Here Lawrence has captured the transcendental experience of human thought and feelings, without turning it into an external deity. For the algae on the microscope slide, existence is a Platonic "thing-in-itself" and Ursula finds in that a consummation between the physical world and the infinite.
I have never felt consummated by an algae (although I remember being mesmerised by the light from my little microscope shining through the rainbow colours of skin cells on a slide I had made when I was 10 years old), but that is the kind of transcendent human experience I feel when I listen to music, or read poetry. It's the kind of experience that turns people to seek God as an explanation for their thoughts and feelings and, according to Lawrence, it doesn't really matter whether or not they find a religion that satisfies them, or some more pure unification with the gleaming triumph of infinity.

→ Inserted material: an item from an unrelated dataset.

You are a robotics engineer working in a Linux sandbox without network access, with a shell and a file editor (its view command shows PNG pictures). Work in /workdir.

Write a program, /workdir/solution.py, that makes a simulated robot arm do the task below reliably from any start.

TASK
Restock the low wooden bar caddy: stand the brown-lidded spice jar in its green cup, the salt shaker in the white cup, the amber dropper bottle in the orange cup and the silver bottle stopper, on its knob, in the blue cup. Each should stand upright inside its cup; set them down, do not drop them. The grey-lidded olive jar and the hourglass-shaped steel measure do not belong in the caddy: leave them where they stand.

As someone said during last week's discussion (in an email), "the whole is greater than the sum of the parts". The meaning of this quotation, however, depends on the definition of greater: the whole of human consciousness may be "greater" -- beautiful, transcendent, infinite -- but yet not "more than" -- that is, it may still ultimately be explained by a combination of finite chemical reactions without needing recourse to a deity to fill in the gaps of understanding.

To be myself is a supreme, gleaming triumph of infinity. Thrilling!